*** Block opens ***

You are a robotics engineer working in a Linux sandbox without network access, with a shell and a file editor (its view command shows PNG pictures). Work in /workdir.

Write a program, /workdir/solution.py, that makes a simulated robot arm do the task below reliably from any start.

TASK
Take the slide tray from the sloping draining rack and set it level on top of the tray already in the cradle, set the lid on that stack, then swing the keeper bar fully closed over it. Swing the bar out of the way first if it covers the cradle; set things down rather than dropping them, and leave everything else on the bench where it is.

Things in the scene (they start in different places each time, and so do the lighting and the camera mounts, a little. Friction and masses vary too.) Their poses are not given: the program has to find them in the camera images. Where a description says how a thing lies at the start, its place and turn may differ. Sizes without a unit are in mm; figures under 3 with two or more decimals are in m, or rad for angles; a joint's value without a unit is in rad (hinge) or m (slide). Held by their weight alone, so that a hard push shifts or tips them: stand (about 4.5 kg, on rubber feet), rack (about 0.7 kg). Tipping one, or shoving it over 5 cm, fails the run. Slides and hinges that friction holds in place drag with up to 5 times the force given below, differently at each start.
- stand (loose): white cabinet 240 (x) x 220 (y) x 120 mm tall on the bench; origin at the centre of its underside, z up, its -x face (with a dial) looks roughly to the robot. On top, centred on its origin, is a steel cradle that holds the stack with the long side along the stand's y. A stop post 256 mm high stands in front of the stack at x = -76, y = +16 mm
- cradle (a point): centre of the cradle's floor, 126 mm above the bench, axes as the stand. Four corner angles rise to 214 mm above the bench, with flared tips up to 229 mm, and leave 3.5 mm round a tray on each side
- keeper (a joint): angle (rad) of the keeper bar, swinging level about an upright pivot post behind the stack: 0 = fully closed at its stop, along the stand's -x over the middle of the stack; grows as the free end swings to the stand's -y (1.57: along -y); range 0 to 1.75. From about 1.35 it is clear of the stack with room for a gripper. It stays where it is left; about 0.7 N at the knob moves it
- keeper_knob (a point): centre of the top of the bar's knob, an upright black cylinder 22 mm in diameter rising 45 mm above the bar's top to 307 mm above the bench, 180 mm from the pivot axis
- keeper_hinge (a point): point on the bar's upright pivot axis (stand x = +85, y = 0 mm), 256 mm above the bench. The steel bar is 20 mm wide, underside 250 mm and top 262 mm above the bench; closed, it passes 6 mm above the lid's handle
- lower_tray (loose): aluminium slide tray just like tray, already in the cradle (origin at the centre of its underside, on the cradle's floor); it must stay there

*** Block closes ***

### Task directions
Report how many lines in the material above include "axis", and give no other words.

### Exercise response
2